Under his leadership, Vanguard remains cautious about issuing its own crypto products but acknowledges that clients want access to digital assets using the same brokerage channels they use for stocks and bonds.

Vanguard intends to list most third-party crypto ETFs and mutual funds that meet regulatory requirements but will exclude products tied to meme coins. It has also stated it does not plan to launch its own crypto products. The company stresses that direct crypto exposure is speculative and wants clients to understand the risks before investing.

This approach allows Vanguard to maintain its risk management principles while respecting customer choice.

Impact of Vanguard’s New Policy on the Crypto Market

Kadjeski said, “Vanguard has no plans to launch its own crypto products, but we serve millions of investors with diverse needs and risk profiles, and our aim is to provide a brokerage platform that lets clients invest in the products they choose.”
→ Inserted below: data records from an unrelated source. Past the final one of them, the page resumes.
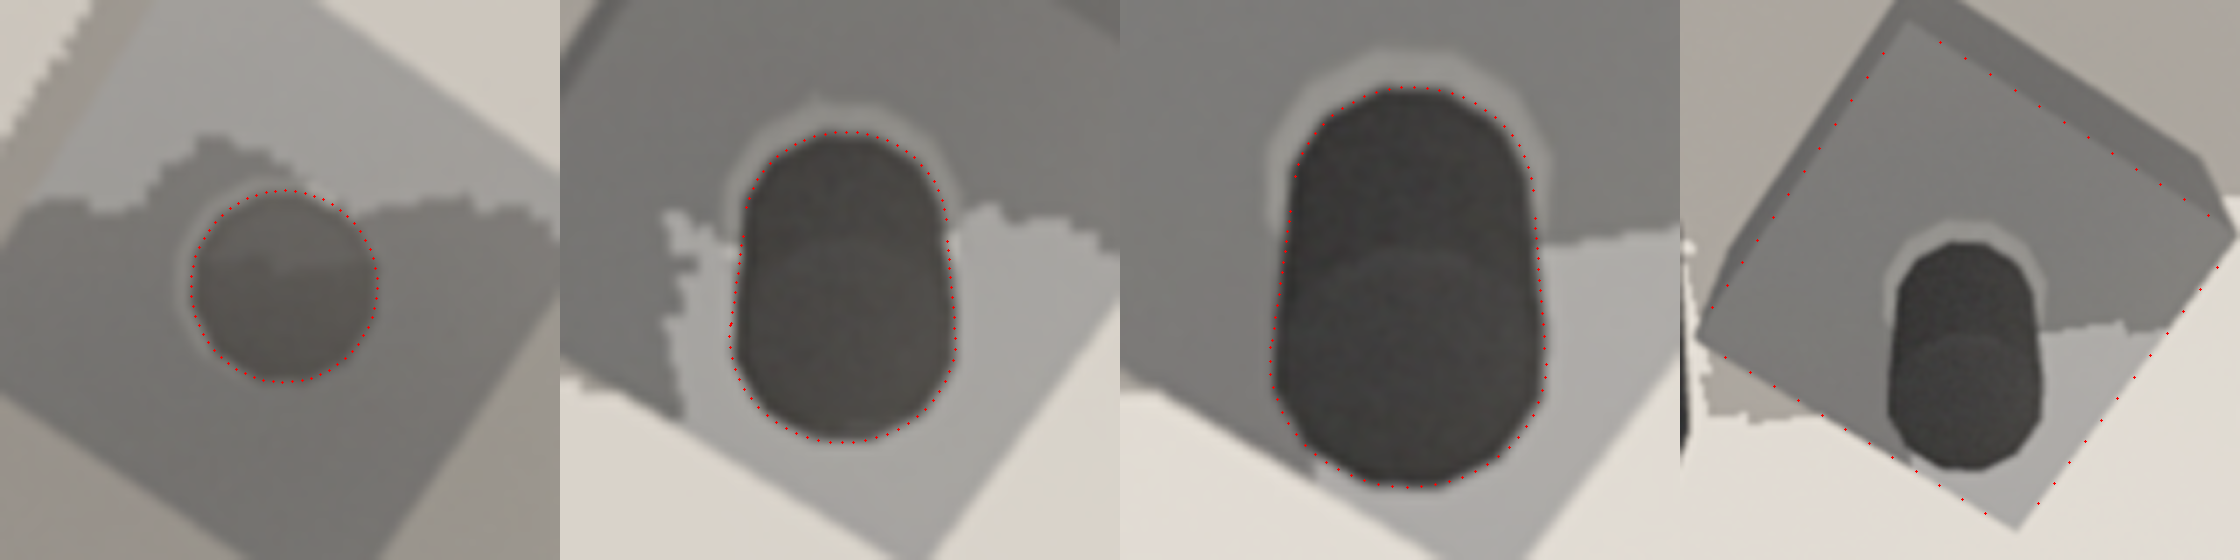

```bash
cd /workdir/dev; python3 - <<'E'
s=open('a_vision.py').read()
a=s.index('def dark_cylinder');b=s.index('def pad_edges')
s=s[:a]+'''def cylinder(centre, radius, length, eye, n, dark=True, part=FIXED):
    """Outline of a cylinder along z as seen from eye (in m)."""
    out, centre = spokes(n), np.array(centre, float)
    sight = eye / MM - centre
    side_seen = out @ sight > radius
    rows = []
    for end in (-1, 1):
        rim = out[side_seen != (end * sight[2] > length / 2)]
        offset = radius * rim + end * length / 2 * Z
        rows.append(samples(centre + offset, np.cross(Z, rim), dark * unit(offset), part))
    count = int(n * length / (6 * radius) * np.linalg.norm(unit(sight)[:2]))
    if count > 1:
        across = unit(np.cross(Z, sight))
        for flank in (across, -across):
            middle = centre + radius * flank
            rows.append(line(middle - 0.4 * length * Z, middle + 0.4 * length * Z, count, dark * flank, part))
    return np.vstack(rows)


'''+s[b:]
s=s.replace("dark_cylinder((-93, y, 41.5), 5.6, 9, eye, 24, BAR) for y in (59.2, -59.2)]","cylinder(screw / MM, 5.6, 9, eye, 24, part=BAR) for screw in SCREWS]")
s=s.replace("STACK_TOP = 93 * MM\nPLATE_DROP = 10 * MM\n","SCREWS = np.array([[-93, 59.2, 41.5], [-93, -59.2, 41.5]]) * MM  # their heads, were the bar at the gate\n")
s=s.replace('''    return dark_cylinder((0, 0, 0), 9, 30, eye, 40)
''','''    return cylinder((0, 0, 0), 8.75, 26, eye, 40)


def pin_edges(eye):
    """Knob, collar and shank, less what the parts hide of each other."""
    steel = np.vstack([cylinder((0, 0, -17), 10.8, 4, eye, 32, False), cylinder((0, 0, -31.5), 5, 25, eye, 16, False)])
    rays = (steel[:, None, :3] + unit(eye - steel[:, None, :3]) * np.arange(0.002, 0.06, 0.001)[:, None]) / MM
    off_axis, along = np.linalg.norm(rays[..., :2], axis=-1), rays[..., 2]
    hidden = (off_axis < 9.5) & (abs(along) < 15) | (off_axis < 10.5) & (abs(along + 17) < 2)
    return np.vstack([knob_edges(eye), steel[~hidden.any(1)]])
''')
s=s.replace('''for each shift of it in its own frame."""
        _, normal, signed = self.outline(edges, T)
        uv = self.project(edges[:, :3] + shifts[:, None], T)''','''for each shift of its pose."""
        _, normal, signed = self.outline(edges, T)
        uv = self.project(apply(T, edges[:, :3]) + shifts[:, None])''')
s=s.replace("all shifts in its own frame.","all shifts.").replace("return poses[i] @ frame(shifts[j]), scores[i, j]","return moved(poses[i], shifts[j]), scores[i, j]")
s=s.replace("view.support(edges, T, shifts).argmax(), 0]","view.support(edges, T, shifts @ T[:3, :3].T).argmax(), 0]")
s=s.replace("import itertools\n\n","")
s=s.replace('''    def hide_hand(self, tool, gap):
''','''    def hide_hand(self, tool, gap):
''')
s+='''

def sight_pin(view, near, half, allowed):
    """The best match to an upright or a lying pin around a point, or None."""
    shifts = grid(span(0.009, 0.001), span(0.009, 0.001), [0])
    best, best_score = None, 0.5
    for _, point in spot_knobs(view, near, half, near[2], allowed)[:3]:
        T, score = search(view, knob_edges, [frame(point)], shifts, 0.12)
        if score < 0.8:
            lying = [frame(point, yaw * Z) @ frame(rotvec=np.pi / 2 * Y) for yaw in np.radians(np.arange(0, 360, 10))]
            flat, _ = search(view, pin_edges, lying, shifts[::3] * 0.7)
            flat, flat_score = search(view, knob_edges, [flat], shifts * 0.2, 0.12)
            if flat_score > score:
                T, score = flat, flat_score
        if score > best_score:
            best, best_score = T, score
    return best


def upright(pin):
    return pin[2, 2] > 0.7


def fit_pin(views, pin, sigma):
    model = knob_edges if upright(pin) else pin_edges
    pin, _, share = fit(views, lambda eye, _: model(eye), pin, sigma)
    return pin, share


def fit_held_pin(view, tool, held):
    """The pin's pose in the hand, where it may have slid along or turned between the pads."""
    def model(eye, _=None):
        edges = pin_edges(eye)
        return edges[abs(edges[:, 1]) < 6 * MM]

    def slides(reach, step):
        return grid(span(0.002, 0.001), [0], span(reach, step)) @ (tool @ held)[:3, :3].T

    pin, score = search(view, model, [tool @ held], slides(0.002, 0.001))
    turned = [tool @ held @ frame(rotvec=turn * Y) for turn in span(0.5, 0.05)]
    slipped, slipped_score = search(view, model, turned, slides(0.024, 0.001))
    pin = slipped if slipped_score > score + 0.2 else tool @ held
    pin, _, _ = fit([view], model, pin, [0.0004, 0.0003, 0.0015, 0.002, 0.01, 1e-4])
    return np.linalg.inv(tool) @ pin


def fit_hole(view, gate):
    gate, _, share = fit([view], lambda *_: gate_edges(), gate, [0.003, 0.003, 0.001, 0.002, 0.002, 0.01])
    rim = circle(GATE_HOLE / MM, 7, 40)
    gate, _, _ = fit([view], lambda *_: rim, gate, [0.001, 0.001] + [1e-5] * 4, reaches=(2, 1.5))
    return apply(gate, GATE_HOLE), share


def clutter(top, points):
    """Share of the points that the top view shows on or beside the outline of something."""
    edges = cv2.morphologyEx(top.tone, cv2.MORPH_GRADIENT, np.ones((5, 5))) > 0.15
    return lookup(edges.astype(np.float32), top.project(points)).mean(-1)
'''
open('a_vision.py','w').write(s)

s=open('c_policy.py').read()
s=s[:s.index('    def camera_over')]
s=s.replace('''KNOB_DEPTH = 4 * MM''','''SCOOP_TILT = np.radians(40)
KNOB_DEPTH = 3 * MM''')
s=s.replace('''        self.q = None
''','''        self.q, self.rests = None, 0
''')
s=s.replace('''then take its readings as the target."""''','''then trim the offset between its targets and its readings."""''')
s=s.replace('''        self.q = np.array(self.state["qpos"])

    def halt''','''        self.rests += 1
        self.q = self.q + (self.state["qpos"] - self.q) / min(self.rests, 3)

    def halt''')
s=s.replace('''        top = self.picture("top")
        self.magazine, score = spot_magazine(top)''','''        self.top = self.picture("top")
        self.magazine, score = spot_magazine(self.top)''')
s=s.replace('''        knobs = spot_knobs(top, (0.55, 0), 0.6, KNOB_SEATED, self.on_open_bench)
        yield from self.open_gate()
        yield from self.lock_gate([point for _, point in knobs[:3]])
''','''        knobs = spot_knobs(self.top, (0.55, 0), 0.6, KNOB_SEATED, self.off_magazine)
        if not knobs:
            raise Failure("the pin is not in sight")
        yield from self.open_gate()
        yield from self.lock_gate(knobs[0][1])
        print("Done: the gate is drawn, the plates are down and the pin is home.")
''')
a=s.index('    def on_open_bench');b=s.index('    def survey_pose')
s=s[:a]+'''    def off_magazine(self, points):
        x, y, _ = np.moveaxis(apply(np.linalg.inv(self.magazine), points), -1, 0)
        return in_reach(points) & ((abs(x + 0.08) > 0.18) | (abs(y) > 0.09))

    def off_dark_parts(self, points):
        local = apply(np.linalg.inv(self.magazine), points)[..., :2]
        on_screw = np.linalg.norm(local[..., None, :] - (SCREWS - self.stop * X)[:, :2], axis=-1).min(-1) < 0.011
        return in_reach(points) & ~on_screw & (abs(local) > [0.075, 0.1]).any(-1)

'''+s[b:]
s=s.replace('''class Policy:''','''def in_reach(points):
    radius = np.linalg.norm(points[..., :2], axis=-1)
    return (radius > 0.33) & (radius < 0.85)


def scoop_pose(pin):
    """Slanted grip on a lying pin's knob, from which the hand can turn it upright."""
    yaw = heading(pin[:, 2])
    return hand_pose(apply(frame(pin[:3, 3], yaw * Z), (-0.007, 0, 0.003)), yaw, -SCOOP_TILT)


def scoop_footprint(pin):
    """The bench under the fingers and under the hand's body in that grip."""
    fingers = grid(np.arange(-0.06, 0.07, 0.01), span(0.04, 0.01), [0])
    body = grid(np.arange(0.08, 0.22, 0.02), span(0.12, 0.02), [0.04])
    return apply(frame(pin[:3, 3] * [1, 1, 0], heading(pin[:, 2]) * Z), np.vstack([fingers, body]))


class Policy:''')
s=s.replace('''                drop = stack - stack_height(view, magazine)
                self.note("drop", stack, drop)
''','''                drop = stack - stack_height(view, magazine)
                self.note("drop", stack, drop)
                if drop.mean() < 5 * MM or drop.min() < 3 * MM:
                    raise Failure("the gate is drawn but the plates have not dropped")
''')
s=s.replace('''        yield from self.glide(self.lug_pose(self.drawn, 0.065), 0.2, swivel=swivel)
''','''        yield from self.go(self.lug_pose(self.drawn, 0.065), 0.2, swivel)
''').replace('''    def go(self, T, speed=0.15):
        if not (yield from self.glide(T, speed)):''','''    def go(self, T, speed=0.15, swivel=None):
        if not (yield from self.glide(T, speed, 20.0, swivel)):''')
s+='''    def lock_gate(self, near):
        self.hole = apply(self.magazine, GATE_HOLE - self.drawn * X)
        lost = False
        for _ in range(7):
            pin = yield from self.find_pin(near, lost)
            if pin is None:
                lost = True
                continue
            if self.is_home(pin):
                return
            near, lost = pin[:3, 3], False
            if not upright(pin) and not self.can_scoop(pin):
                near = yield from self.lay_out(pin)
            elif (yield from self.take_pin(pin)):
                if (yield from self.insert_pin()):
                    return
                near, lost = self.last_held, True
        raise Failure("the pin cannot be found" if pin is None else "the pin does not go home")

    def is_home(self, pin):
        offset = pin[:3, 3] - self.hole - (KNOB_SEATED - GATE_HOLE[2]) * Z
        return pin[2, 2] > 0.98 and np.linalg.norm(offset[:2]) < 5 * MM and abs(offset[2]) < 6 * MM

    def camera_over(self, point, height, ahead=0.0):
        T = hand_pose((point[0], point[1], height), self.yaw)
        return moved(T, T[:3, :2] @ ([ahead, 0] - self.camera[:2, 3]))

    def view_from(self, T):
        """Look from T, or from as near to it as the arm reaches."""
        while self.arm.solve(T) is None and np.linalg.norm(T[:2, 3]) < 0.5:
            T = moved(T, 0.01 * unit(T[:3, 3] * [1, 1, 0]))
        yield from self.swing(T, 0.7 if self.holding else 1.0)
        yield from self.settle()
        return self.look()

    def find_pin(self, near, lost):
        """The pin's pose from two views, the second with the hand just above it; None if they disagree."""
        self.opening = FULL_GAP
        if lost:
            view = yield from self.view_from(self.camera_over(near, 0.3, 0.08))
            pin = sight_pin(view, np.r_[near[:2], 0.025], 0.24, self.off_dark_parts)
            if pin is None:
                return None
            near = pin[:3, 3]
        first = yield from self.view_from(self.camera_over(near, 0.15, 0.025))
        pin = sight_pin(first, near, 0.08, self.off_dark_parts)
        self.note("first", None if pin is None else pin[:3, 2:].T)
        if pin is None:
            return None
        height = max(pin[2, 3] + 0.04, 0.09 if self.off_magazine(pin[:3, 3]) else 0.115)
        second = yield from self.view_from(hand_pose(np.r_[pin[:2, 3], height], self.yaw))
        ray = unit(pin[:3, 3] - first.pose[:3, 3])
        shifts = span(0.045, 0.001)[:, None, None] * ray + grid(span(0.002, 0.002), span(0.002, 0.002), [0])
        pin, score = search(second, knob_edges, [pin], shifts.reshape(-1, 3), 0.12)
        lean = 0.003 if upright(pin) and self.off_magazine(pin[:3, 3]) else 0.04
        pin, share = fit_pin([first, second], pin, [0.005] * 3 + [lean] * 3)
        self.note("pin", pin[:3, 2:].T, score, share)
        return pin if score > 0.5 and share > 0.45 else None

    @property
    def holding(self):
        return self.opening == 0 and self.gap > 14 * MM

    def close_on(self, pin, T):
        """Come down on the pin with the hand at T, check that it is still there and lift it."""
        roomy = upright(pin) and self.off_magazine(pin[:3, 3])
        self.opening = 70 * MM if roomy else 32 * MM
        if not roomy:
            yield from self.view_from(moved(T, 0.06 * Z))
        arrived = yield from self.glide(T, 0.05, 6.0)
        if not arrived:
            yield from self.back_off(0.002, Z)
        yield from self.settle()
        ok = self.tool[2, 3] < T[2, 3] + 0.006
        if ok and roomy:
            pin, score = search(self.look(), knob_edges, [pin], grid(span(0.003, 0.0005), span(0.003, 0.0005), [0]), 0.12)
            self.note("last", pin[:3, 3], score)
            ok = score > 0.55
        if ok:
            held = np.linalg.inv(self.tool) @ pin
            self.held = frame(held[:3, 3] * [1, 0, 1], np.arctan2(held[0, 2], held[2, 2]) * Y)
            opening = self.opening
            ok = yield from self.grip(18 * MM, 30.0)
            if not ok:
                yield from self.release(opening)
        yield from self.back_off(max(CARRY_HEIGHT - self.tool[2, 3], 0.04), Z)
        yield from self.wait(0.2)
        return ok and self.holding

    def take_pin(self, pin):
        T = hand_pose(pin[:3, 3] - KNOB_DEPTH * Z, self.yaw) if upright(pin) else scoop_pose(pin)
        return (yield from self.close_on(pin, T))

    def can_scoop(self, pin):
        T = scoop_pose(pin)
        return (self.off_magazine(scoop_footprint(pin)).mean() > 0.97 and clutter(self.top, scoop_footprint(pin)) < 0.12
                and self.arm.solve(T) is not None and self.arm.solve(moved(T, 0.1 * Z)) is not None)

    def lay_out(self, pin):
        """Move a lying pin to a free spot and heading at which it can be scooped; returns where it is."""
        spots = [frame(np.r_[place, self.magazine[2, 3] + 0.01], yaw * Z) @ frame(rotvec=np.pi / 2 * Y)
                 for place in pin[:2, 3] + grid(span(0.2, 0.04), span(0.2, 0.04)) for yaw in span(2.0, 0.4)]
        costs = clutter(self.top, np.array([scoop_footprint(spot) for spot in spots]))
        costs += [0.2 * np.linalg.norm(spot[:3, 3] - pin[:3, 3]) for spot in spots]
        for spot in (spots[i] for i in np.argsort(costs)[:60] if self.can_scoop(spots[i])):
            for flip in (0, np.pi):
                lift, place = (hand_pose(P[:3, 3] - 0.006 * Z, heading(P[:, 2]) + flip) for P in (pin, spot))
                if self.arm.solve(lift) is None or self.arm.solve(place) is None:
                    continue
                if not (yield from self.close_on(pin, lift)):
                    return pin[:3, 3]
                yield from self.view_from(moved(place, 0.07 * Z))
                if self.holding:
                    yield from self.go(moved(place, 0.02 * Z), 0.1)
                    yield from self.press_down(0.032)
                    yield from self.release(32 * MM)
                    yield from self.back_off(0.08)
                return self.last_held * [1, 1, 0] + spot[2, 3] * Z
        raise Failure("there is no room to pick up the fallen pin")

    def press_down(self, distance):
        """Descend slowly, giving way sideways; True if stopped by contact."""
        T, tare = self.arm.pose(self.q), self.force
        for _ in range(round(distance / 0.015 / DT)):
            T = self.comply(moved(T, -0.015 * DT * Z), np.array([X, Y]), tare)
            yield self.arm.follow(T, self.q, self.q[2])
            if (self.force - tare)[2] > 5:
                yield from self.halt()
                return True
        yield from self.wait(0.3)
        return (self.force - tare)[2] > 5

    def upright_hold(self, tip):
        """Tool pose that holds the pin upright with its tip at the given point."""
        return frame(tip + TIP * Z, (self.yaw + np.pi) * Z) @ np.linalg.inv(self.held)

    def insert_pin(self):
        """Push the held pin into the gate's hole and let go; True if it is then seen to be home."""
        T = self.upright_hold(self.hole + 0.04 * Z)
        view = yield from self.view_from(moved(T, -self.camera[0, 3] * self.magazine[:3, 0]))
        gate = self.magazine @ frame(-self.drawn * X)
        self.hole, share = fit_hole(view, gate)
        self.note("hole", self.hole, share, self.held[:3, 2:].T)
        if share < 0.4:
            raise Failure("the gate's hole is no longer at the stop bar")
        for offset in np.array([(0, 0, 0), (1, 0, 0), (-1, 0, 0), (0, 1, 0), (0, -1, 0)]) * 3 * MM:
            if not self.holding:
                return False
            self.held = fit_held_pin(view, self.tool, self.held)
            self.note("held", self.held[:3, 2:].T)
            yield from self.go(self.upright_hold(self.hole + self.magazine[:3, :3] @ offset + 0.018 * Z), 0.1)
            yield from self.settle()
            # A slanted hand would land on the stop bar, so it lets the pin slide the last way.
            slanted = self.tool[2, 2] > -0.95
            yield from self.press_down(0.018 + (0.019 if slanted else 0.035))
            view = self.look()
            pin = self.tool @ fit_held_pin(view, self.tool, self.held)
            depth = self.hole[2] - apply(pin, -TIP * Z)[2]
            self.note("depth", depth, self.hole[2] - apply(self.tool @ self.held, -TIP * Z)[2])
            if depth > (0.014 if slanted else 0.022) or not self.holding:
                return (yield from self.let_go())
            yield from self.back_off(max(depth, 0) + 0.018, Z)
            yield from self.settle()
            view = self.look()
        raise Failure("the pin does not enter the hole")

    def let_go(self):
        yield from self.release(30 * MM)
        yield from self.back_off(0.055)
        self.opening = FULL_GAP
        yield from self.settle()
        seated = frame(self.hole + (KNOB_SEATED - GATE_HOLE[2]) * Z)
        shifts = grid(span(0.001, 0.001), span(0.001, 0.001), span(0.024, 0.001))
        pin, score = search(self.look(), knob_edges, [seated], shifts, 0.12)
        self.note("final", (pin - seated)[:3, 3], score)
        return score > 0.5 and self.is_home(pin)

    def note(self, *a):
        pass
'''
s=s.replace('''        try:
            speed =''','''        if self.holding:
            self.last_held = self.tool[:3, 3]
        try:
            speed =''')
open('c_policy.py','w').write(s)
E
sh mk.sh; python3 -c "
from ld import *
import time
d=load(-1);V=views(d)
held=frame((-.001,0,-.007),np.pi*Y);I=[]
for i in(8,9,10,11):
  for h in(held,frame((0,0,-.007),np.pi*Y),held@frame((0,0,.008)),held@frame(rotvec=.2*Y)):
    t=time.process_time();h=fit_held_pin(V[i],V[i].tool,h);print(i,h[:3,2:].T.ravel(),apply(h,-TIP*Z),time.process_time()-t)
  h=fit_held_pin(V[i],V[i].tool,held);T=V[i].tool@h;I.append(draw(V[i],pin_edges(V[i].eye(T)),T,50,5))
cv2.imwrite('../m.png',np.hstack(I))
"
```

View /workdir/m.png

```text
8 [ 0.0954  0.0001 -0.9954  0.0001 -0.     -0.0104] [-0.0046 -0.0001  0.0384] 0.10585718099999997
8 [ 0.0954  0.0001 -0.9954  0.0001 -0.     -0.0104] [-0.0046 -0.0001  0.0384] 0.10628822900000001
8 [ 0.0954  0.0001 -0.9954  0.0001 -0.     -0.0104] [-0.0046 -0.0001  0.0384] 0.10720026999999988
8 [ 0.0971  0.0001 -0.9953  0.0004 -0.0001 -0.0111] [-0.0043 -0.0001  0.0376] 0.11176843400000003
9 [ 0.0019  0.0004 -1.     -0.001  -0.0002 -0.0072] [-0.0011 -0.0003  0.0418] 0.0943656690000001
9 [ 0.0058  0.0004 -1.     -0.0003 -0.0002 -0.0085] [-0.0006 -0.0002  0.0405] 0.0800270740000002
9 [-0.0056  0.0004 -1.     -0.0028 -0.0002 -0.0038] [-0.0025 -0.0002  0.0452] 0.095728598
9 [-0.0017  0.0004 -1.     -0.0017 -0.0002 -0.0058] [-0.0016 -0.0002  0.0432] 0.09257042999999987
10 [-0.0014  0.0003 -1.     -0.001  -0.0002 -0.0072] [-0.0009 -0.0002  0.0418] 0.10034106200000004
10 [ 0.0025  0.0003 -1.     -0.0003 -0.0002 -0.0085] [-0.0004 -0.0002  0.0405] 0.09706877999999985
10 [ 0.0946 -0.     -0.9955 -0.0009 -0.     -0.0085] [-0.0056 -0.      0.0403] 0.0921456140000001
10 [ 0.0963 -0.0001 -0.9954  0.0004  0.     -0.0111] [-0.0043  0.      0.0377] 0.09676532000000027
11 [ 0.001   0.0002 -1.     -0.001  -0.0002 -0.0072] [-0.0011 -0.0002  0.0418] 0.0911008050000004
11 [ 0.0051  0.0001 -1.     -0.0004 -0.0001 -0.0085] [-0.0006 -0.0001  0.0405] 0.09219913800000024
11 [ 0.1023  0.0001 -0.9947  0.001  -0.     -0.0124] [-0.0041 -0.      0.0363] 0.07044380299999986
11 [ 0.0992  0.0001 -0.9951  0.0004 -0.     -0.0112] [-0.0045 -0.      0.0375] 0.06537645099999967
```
This policy shift could mark a turning point for the crypto market. As a conservative industry leader, Vanguard opening its platform could make digital assets more accessible for traditional investors, helping the market mature and building trust. At the same time, its focus on regulatory compliance should contribute to the industry’s healthy development.

FAQ

Why Has The Vanguard Group Shifted Its Stance to Support Crypto Products?

Vanguard shifted its stance after determining that crypto ETFs and mutual funds meet regulatory requirements and enable portfolio diversification.

Which Cryptocurrencies Do Vanguard’s ETFs Invest In?

Vanguard’s ETFs primarily invest in Bitcoin and Ethereum—the largest cryptocurrencies in the market, known for high liquidity and stability.

How Can Individual Investors Use Vanguard’s Platform to Invest in Crypto-Related ETFs and Funds?

Register an account and deposit funds on Vanguard’s platform to invest in crypto-related ETFs and funds. As of 2026, this service is officially available, and trading is simple and straightforward.

What Are the Pros and Cons of Vanguard’s Crypto ETFs Compared to Direct Crypto Purchases?

Vanguard’s crypto ETFs offer lower risk via diversification and regulatory compliance. Direct purchases may promise higher returns, but entail greater management complexity and higher risk.

How Will This Policy Affect the Crypto Market and Traditional Financial Institutions?

This policy will accelerate institutional participation and increase confidence in crypto. It will shift traditional financial institutions’ stance, greatly improve market maturity, and drive more capital and innovative investment strategies.

What Risks and Tax Issues Should Be Considered When Investing in Crypto Products Through Vanguard?

Key factors include market volatility, tax reporting requirements, and regulatory changes. Ensure accurate profit reporting and compliance with local tax laws, and address standards such as CARF for global reporting.

* The information is not intended to be and does not constitute financial advice or any other recommendation of any sort offered or endorsed by Gate.